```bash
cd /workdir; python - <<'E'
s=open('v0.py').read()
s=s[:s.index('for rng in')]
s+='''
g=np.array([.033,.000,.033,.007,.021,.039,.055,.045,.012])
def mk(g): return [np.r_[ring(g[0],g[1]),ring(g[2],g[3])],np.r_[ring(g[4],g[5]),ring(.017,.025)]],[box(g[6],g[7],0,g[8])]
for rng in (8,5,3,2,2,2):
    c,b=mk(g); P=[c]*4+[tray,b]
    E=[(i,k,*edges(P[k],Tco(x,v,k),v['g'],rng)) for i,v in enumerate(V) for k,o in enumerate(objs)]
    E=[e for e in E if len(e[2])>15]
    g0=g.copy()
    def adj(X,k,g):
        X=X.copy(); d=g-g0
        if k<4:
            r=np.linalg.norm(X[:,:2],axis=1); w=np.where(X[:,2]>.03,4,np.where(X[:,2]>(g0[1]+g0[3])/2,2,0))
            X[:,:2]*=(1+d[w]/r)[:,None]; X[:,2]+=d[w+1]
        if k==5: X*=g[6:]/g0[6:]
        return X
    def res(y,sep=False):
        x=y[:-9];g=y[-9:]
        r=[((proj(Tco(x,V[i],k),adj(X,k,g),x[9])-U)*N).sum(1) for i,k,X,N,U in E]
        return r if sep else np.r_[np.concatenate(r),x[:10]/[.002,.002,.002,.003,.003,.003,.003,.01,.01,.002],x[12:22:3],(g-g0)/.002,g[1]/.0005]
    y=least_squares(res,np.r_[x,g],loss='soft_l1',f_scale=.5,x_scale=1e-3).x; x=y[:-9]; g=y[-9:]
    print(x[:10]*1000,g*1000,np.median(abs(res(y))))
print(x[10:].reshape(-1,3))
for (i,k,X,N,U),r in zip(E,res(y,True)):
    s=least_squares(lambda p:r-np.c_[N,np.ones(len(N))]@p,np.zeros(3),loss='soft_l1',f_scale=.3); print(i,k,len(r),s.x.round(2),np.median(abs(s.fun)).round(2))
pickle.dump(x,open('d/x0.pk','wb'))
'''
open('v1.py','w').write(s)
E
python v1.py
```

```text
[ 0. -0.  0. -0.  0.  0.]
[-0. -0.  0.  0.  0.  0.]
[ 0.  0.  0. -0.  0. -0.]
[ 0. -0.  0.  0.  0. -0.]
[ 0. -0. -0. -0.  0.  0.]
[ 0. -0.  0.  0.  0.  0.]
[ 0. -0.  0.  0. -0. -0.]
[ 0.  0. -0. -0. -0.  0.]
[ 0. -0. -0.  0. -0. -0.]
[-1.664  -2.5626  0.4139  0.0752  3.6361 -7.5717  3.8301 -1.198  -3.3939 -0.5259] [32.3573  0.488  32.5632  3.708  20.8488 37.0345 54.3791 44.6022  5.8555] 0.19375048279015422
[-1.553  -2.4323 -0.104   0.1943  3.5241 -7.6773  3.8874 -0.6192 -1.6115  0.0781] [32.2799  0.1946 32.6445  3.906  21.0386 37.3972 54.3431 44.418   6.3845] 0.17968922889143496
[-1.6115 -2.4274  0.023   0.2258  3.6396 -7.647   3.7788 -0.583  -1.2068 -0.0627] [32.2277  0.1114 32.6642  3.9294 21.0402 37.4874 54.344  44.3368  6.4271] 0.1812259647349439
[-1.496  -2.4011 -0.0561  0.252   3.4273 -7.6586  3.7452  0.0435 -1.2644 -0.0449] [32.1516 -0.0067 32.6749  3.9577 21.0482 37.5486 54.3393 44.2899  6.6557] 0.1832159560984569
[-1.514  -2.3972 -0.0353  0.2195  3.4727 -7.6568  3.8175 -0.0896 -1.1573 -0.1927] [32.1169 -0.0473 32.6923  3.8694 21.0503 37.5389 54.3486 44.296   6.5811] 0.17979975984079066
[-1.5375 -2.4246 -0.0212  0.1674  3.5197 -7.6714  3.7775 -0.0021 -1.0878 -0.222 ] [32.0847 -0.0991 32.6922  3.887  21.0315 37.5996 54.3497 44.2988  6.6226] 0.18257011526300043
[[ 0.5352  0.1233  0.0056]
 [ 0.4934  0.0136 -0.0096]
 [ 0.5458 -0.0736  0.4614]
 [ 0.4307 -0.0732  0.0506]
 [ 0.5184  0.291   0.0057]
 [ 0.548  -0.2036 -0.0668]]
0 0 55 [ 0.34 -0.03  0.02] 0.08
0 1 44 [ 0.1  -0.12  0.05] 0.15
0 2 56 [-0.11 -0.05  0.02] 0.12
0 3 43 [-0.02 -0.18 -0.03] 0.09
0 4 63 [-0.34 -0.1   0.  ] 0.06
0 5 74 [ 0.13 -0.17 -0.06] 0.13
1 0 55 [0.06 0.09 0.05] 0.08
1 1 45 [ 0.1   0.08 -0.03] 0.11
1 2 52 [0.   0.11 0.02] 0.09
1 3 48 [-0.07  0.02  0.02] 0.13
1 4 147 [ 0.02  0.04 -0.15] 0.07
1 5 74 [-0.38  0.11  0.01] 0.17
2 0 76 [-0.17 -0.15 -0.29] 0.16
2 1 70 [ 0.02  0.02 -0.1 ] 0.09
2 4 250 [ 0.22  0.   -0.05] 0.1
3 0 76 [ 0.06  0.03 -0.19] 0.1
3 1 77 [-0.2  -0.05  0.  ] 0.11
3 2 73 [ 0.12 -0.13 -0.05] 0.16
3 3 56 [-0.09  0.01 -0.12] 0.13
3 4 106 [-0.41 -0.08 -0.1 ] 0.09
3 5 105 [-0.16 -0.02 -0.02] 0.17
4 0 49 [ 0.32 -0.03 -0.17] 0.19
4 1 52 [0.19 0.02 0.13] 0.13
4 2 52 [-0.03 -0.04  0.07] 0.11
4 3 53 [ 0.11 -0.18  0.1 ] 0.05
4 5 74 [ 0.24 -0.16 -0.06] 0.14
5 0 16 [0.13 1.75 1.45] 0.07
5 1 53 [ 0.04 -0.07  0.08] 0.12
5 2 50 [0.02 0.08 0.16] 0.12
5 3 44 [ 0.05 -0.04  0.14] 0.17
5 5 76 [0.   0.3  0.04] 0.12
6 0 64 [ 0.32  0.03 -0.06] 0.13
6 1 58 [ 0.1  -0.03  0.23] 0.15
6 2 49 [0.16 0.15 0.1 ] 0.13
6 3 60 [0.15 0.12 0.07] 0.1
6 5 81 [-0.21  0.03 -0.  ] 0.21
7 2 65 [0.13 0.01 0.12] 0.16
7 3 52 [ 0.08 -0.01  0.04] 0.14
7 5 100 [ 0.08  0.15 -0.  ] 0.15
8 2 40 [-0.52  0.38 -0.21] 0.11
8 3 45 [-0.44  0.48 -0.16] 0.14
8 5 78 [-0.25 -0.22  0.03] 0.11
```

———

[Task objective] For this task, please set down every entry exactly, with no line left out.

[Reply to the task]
```bash
cd /workdir; python - <<'E'
s=open('v0.py').read()
s=s[:s.index('for rng in')]
s+='''
g=np.array([.033,.000,.033,.007,.021,.039,.055,.045,.012])
def mk(g): return [np.r_[ring(g[0],g[1]),ring(g[2],g[3])],np.r_[ring(g[4],g[5]),ring(.017,.025)]],[box(g[6],g[7],0,g[8])]
for rng in (8,5,3,2,2,2):
    c,b=mk(g); P=[c]*4+[tray,b]
    E=[(i,k,*edges(P[k],Tco(x,v,k),v['g'],rng)) for i,v in enumerate(V) for k,o in enumerate(objs)]
    E=[e for e in E if len(e[2])>15]
    g0=g.copy()
    def adj(X,k,g):
        X=X.copy(); d=g-g0
        if k<4:
            r=np.linalg.norm(X[:,:2],axis=1); w=np.where(X[:,2]>.03,4,np.where(X[:,2]>(g0[1]+g0[3])/2,2,0))
            X[:,:2]*=(1+d[w]/r)[:,None]; X[:,2]+=d[w+1]
        if k==5: X*=g[6:]/g0[6:]
        return X
    def res(y,sep=False):
        x=y[:-9];g=y[-9:]
        r=[((proj(Tco(x,V[i],k),adj(X,k,g),x[9])-U)*N).sum(1) for i,k,X,N,U in E]
        return r if sep else np.r_[np.concatenate(r),x[:10]/[.002,.002,.002,.003,.003,.003,.003,.01,.01,.002],x[12:22:3],(g-g0)/.002,g[1]/.0005]
    y=least_squares(res,np.r_[x,g],loss='soft_l1',f_scale=.5,x_scale=1e-3).x; x=y[:-9]; g=y[-9:]
    print(x[:10]*1000,g*1000,np.median(abs(res(y))))
print(x[10:].reshape(-1,3))
for (i,k,X,N,U),r in zip(E,res(y,True)):
    s=least_squares(lambda p:r-np.c_[N,np.ones(len(N))]@p,np.zeros(3),loss='soft_l1',f_scale=.3); print(i,k,len(r),s.x.round(2),np.median(abs(s.fun)).round(2))
pickle.dump(x,open('d/x0.pk','wb'))
'''
open('v1.py','w').write(s)
E
python v1.py
```

```text
[ 0. -0.  0. -0.  0.  0.]
[-0. -0.  0.  0.  0.  0.]
[ 0.  0.  0. -0.  0. -0.]
[ 0. -0.  0.  0.  0. -0.]
[ 0. -0. -0. -0.  0.  0.]
[ 0. -0.  0.  0.  0.  0.]
[ 0. -0.  0.  0. -0. -0.]
[ 0.  0. -0. -0. -0.  0.]
[ 0. -0. -0.  0. -0. -0.]
[-1.664  -2.5626  0.4139  0.0752  3.6361 -7.5717  3.8301 -1.198  -3.3939 -0.5259] [32.3573  0.488  32.5632  3.708  20.8488 37.0345 54.3791 44.6022  5.8555] 0.19375048279015422
[-1.553  -2.4323 -0.104   0.1943  3.5241 -7.6773  3.8874 -0.6192 -1.6115  0.0781] [32.2799  0.1946 32.6445  3.906  21.0386 37.3972 54.3431 44.418   6.3845] 0.17968922889143496
[-1.6115 -2.4274  0.023   0.2258  3.6396 -7.647   3.7788 -0.583  -1.2068 -0.0627] [32.2277  0.1114 32.6642  3.9294 21.0402 37.4874 54.344  44.3368  6.4271] 0.1812259647349439
[-1.496  -2.4011 -0.0561  0.252   3.4273 -7.6586  3.7452  0.0435 -1.2644 -0.0449] [32.1516 -0.0067 32.6749  3.9577 21.0482 37.5486 54.3393 44.2899  6.6557] 0.1832159560984569
[-1.514  -2.3972 -0.0353  0.2195  3.4727 -7.6568  3.8175 -0.0896 -1.1573 -0.1927] [32.1169 -0.0473 32.6923  3.8694 21.0503 37.5389 54.3486 44.296   6.5811] 0.17979975984079066
[-1.5375 -2.4246 -0.0212  0.1674  3.5197 -7.6714  3.7775 -0.0021 -1.0878 -0.222 ] [32.0847 -0.0991 32.6922  3.887  21.0315 37.5996 54.3497 44.2988  6.6226] 0.18257011526300043
[[ 0.5352  0.1233  0.0056]
 [ 0.4934  0.0136 -0.0096]
 [ 0.5458 -0.0736  0.4614]
 [ 0.4307 -0.0732  0.0506]
 [ 0.5184  0.291   0.0057]
 [ 0.548  -0.2036 -0.0668]]
0 0 55 [ 0.34 -0.03  0.02] 0.08
0 1 44 [ 0.1  -0.12  0.05] 0.15
0 2 56 [-0.11 -0.05  0.02] 0.12
0 3 43 [-0.02 -0.18 -0.03] 0.09
0 4 63 [-0.34 -0.1   0.  ] 0.06
0 5 74 [ 0.13 -0.17 -0.06] 0.13
1 0 55 [0.06 0.09 0.05] 0.08
1 1 45 [ 0.1   0.08 -0.03] 0.11
1 2 52 [0.   0.11 0.02] 0.09
1 3 48 [-0.07  0.02  0.02] 0.13
1 4 147 [ 0.02  0.04 -0.15] 0.07
1 5 74 [-0.38  0.11  0.01] 0.17
2 0 76 [-0.17 -0.15 -0.29] 0.16
2 1 70 [ 0.02  0.02 -0.1 ] 0.09
2 4 250 [ 0.22  0.   -0.05] 0.1
3 0 76 [ 0.06  0.03 -0.19] 0.1
3 1 77 [-0.2  -0.05  0.  ] 0.11
3 2 73 [ 0.12 -0.13 -0.05] 0.16
3 3 56 [-0.09  0.01 -0.12] 0.13
3 4 106 [-0.41 -0.08 -0.1 ] 0.09
3 5 105 [-0.16 -0.02 -0.02] 0.17
4 0 49 [ 0.32 -0.03 -0.17] 0.19
4 1 52 [0.19 0.02 0.13] 0.13
4 2 52 [-0.03 -0.04  0.07] 0.11
4 3 53 [ 0.11 -0.18  0.1 ] 0.05
4 5 74 [ 0.24 -0.16 -0.06] 0.14
5 0 16 [0.13 1.75 1.45] 0.07
5 1 53 [ 0.04 -0.07  0.08] 0.12
5 2 50 [0.02 0.08 0.16] 0.12
5 3 44 [ 0.05 -0.04  0.14] 0.17
5 5 76 [0.   0.3  0.04] 0.12
6 0 64 [ 0.32  0.03 -0.06] 0.13
6 1 58 [ 0.1  -0.03  0.23] 0.15
6 2 49 [0.16 0.15 0.1 ] 0.13
6 3 60 [0.15 0.12 0.07] 0.1
6 5 81 [-0.21  0.03 -0.  ] 0.21
7 2 65 [0.13 0.01 0.12] 0.16
7 3 52 [ 0.08 -0.01  0.04] 0.14
7 5 100 [ 0.08  0.15 -0.  ] 0.15
8 2 40 [-0.52  0.38 -0.21] 0.11
8 3 45 [-0.44  0.48 -0.16] 0.14
8 5 78 [-0.25 -0.22  0.03] 0.11
```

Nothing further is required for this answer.